Pipiku basah oleh air mata yang terus mengalir. Aku menunduk, mencoba mengatur emosi. Apakah apa yang dikatakan oleh Bayu itu benar? Apa selama ini aku yang salah? Dan aku tidak menyadarinya? Tangan Bayu menyentuh wajahku, menghapus air mataku dengan ibu jarinya, dan menatapku dalam.
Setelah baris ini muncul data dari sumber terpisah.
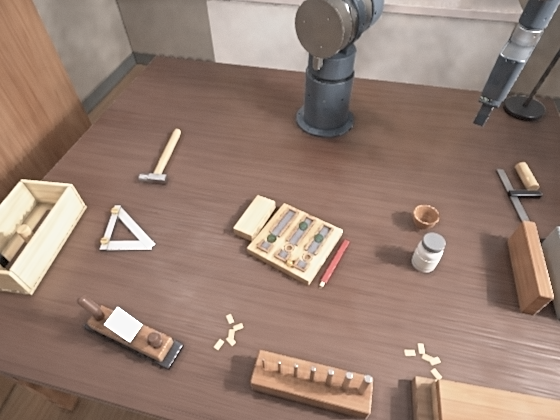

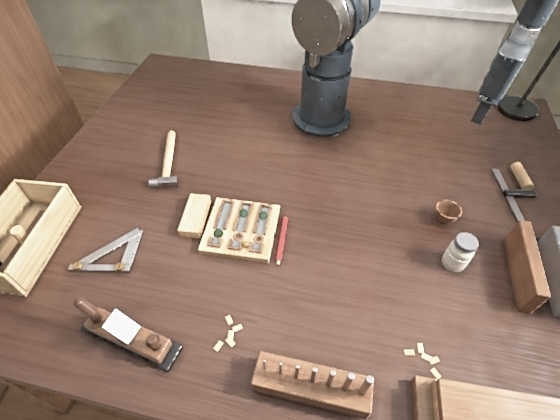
“Semoga lo bisa nemuin seseorang lebih bisa ngertiin lo, Tha. Nggak kayak gue.” Nada suara Bayu lembut, samar membuatku lupa kalau kami bukan siapa-siapa lagi sekarang. “Please, gue mohon, jangan nyalahin Indy lagi. Dia nggak salah. Lo bisa marah dan nyalahin gue, tapi jangan nyudutin dia.”

Bayu tersenyum, senyum simpul. Dia pamit, melangkahkan kaki ke kasir melakukan pembayaran, lalu pergi ke ambang pintu toko. Dia tidak pamit seperti biasa, dia tidak mengecup pipiku atau memelukku lagi. Dengan sekejap menghilang, meninggalkan sesuatu yang sangat membekas.

Padahal kami saling mencintai, mengapa jadi seperti ini?

****

Kepalaku pusing. Setelah semalam tidak bisa tidur karena pikiran yang berterbangan, aku juga tidak nafsu makan akhir-akhir ini. Parahnya, aku tidak tahu harus menceritakan pada siapa, mengeluh pada siapa, marah–marah pada siapa mengenai hal ini.

Semenjak aku menyadari ada yang salah di antara aku dan Indy, sahabatku, kami menjadi jauh. Apalagi setelah kabar itu berhembus kencang di seantero sekolah, dia selalu menghilang seketika kalau berpapasan denganku. Awalnya, aku mau mencoba memaafkan dan meminta penjelasan secara baik-baik. Tetapi melihat sikapnya, rencana itu hancur dan berganti dengan rasa benci.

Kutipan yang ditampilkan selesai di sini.